Talento y oficio de periodista (Mikel Iturria, edit.), publicado por la editorial FOCA, es un libro que no solo rinde homenaje a un periodista rara avis, uno de esos que no tienen reparo en poner el dedo en la llaga, sino que es también un homenaje al periodismo independiente, a los periodistas que se enfrentaron...

Talento y oficio de periodista (Mikel Iturria, edit.), publicado por la editorial FOCA, es un libro que no solo rinde homenaje a un periodista rara avis, uno de esos que no tienen reparo en poner el dedo en la llaga, sino que es también un homenaje al periodismo independiente, a los periodistas que se enfrentaron al poder y no callaron, cuando callar era la opción más sencilla. Javier Ortiz era un periodista alejado de la desidia burocrática, con pasión por su oficio, con tendencia a la rebeldía y con la pluma en ristre cargada de principios éticos y análisis mordaces.

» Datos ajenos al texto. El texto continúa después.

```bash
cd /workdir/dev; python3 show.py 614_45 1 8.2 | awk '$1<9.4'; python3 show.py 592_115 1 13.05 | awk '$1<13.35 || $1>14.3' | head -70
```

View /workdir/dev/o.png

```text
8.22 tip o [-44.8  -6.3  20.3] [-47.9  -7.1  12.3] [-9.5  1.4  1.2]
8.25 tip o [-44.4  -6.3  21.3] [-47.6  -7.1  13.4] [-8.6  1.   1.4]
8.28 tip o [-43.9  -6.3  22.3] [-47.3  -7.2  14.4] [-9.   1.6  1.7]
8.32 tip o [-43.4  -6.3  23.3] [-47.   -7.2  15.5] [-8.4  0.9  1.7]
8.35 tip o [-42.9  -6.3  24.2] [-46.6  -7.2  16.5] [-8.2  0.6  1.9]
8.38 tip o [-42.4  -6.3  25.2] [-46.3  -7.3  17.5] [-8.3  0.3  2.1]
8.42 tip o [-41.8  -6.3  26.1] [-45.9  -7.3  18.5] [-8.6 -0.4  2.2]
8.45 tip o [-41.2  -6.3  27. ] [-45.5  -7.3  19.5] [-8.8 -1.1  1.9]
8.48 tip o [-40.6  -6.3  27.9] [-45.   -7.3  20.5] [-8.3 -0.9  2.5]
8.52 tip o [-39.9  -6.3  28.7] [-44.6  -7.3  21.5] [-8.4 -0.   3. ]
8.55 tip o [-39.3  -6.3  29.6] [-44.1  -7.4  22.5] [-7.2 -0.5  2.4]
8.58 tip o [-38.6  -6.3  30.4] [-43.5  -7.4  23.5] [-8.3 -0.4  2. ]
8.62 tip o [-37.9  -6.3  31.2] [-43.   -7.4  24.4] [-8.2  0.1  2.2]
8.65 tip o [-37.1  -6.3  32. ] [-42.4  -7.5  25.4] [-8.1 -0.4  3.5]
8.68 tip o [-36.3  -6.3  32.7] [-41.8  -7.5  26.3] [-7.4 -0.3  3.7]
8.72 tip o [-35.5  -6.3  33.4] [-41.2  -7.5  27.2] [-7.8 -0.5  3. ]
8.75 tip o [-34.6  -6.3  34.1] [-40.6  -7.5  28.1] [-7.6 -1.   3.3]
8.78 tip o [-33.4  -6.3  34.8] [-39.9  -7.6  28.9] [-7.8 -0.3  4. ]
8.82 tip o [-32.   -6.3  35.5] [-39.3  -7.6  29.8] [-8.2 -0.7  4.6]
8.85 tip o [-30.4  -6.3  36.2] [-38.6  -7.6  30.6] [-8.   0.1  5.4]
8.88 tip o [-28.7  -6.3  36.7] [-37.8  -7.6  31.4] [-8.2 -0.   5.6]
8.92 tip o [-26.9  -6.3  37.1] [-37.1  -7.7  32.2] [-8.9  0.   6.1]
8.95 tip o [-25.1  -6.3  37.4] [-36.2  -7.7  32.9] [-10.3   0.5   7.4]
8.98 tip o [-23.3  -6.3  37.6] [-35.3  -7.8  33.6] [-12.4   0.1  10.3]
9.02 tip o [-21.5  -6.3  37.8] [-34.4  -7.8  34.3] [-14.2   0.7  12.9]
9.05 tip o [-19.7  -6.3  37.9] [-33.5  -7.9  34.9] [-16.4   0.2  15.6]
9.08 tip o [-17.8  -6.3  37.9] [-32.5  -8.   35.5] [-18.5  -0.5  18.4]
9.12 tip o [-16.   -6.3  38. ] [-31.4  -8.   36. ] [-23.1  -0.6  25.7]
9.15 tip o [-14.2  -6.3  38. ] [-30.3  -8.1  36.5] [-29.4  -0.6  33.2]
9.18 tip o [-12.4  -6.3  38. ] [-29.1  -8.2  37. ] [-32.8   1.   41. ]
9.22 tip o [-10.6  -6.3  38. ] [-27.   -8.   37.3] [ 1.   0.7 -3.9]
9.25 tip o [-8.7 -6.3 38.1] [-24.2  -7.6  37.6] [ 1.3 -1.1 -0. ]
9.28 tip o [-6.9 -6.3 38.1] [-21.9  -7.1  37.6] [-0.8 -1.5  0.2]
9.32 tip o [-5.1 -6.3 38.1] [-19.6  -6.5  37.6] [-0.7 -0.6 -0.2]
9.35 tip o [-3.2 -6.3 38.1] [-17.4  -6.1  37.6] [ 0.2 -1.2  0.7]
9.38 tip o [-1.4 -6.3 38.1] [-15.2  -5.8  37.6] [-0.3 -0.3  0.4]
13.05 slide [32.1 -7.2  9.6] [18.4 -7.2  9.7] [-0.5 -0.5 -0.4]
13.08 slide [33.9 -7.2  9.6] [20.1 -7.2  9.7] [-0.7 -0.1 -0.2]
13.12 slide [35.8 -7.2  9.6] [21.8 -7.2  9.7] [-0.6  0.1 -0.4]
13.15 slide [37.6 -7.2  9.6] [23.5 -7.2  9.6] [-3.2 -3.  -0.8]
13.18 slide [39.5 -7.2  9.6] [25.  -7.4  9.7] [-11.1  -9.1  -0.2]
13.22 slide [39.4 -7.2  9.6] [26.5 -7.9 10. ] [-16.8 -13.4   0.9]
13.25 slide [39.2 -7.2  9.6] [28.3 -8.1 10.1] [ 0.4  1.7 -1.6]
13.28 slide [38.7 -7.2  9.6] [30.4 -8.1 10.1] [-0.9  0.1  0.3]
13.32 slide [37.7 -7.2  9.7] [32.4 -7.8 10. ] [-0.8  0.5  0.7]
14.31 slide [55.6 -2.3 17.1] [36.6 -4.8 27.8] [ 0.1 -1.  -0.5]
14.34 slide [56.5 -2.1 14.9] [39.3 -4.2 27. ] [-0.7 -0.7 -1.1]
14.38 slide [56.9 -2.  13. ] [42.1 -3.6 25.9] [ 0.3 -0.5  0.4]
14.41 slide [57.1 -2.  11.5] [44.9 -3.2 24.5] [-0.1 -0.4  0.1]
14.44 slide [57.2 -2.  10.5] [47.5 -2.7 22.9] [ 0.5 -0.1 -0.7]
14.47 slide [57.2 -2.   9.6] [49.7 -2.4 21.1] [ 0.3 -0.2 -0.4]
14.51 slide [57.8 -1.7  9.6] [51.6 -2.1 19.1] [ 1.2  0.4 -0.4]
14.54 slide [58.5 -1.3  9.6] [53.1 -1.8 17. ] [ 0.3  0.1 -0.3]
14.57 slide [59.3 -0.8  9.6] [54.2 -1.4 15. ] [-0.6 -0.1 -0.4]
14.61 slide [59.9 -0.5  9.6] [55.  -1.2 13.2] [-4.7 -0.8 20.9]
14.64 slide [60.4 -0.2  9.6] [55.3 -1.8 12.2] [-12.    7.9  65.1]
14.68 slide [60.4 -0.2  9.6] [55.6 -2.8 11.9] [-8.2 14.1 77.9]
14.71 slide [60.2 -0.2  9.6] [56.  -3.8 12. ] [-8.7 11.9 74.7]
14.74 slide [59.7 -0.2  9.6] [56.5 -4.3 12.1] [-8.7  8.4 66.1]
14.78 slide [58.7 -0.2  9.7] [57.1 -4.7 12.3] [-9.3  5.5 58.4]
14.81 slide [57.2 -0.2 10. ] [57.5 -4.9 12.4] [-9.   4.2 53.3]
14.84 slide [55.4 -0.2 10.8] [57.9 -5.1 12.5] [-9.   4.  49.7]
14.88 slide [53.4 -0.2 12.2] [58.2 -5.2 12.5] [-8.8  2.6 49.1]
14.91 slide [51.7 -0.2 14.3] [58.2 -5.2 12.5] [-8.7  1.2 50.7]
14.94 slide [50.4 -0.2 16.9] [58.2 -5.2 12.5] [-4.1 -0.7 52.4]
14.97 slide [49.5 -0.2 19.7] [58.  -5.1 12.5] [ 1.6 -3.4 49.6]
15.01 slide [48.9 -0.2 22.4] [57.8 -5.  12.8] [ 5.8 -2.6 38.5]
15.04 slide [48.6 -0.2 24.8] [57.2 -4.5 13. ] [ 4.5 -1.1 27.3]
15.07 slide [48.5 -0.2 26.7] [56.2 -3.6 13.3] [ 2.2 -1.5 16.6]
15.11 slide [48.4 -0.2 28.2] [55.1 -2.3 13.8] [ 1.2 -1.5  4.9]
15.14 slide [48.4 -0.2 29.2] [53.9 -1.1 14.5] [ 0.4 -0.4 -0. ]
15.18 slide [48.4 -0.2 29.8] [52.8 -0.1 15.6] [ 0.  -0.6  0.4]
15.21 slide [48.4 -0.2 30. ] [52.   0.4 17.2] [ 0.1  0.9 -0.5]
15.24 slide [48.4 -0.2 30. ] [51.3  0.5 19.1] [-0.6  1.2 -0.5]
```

Zenda publica cuatro de los artículos de Javier Ortiz.

Sueño con Jamaica

Sueño con Jamaica. Estoy sentado detrás de una mesa negra, rodeado de papeles, delante de una pared de la que cuelgan fotografías de desolación y soledad, entre proyectos de artículos y pilas de opinión que me reclaman. Y estoy volando hacia Jamaica.

La pantalla de fósforo verde me mira adusta. Me está pidiendo impaciente su ración cotidiana de formatos y de claves. Pero hoy –¿qué me pasa?– sólo veo en ella reflejos de espuma blanca sobre un mar de azul intenso. Un mar bajo el sol: bajo ese fiero sol de pasión que ilumina eternamente el puerto de Kingston, en Jamaica.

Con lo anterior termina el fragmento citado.